Let's look at how the company navigated through a bumpy start to the year, and where it's going from here.

Harsh winter
Like many companies, CSX was hurt by harsh winter weather throughout the first quarter. Labor and fringe expenses typically account for about one-third of CSX's overall expenses, and those costs increased 6% to $814 million from last year's first quarter, with winter weather accounting for nearly 75% of that increase. In fact, management estimated the brutal winter cost the company $0.06 per share of earnings, out of CSX's recorded $0.40 earnings per share, in the quarter.

While the winter weather petered out in the second quarter, it brought a new problem for CSX: catching up with demand.

The tale of CSX's second quarter was its scramble to control the higher-than-expected surge in carloads. Carload volume jumped 14% from the first quarter, which negatively affected the company's network performance: year-over-year on-time arrivals dropped from 82% to 42%. Meanwhile, while carload volume rose, train velocity dropped, and the number of hours carloads spent in terminals increased -- not a favorable mix when trying to catch up with demand.

The track ahead
Investors will be tuned into the third-quarter results in mid-October to see if the company's network performance stabilized as it worked through the demand issues.
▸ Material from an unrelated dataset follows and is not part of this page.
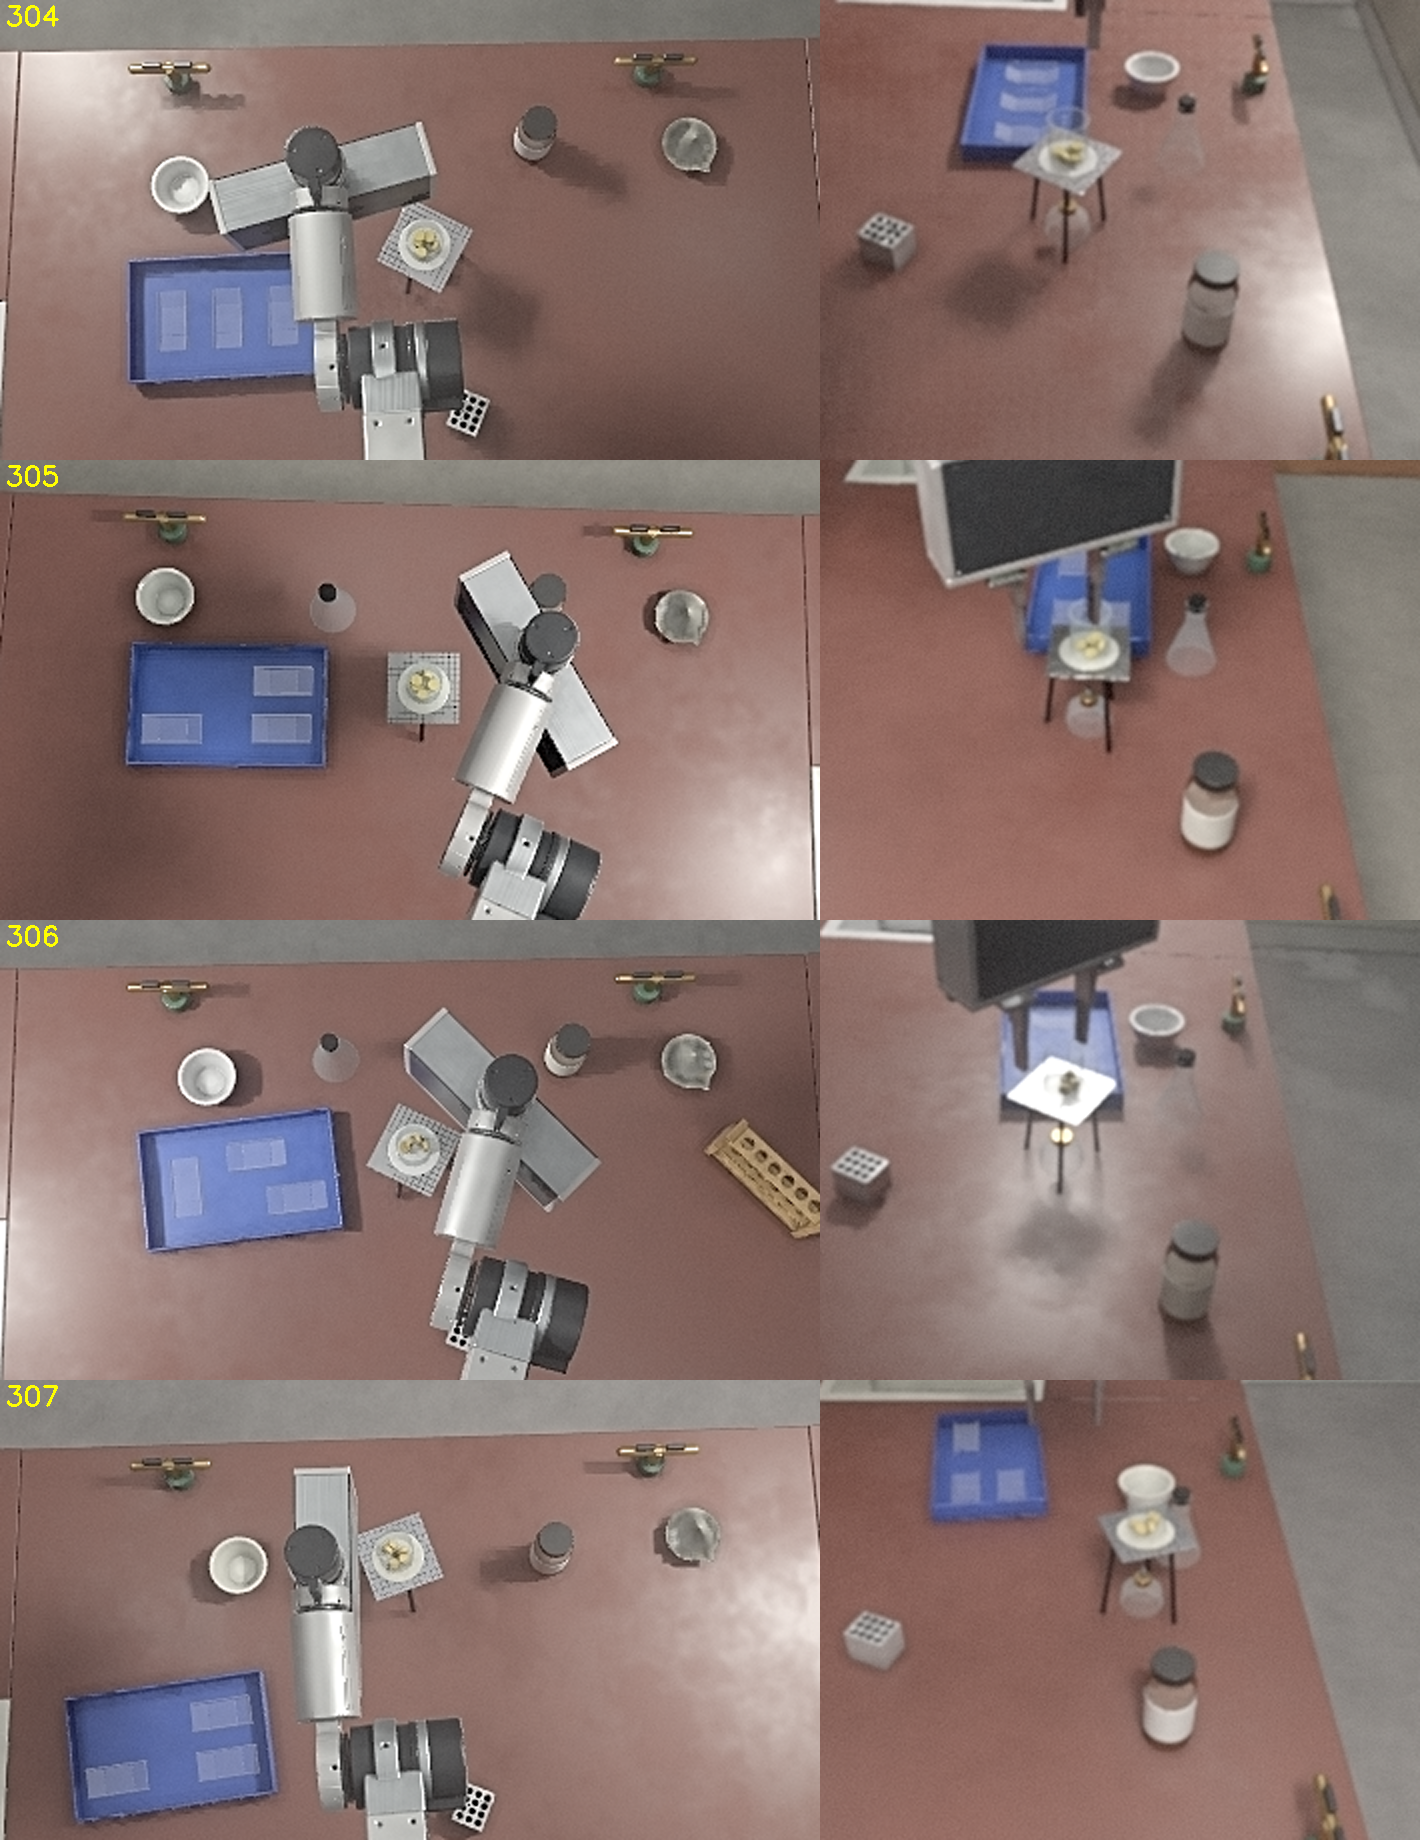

Source: CSX Q2 Presentation.

Improvement in on-time arrivals, increase in train velocity, and decrease in time dwelling idle in terminals would be much-needed steps forward. In fact, it would be a big disappointment if all three of those factors don't improve sequentially.

Before moving to the second point, check out this pie chart to get a better feel for how CSX's generates revenue among its three segments:

Chart by author. Information source: CSX.
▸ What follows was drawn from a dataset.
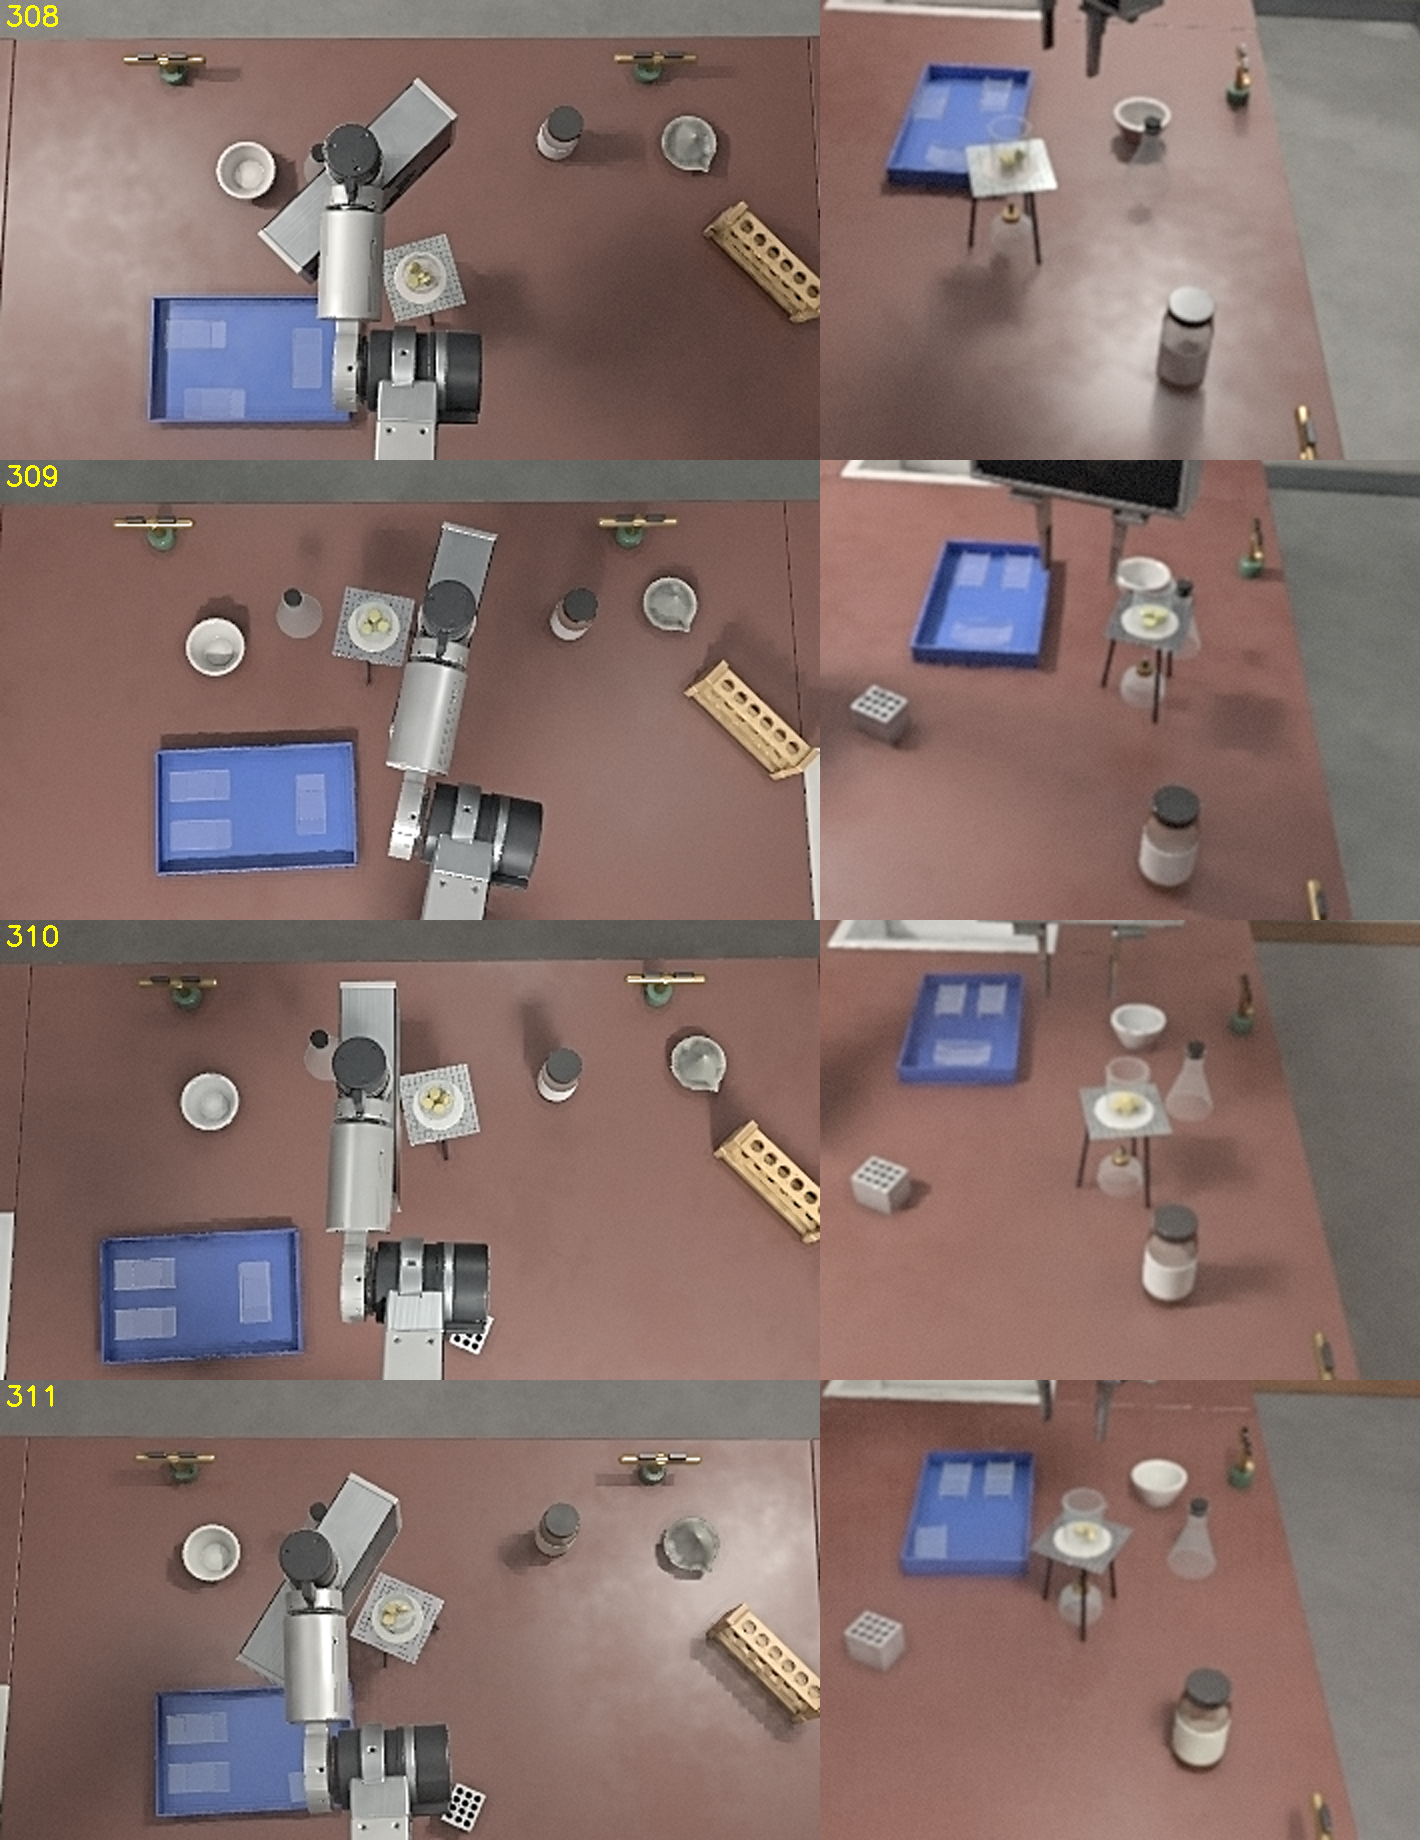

Combining those three segments divided by unit volume is CSX's total revenue per unit, or RPU. The company's RPU in the second quarter was $1,821, compared to last year's $1,839. As merchandise continues to gain strength and coal slowly rebounds, total RPU should push higher; a jump in the third quarter would be a welcome development.

In fact, Moody's Investors Service earlier this month upgraded CSX's ratings on the belief that the company's domestic coal business had little risk of further declines.

One last factor for investors to watch is the ongoing energy boom in the United States. CSX has taken advantage of the opportunity to send carloads in both directions -- meaning fewer costly one-way trips -- to supply oil and natural gas companies with necessary products and chemicals. 

Despite CSX stock trading very near its all-time high, the company's P/E ratio of roughly 18 is still cheaper than the industry average of 21.5. While investors wait for improving network performance and coal shipments to increase CSX's top and bottom lines, they can feel confident in the company's proven ability to return value to shareholders through share buybacks and increasing dividends.

CSX Shares Outstanding Chart

CSX Shares Outstanding data by YCharts.

Daniel Miller has no position in any stocks mentioned. The Motley Fool has no position in any of the stocks mentioned. Try any of our Foolish newsletter services free for 30 days. We Fools may not all hold the same opinions, but we all believe that considering a diverse range of insights makes us better investors. The Motley Fool has a disclosure policy.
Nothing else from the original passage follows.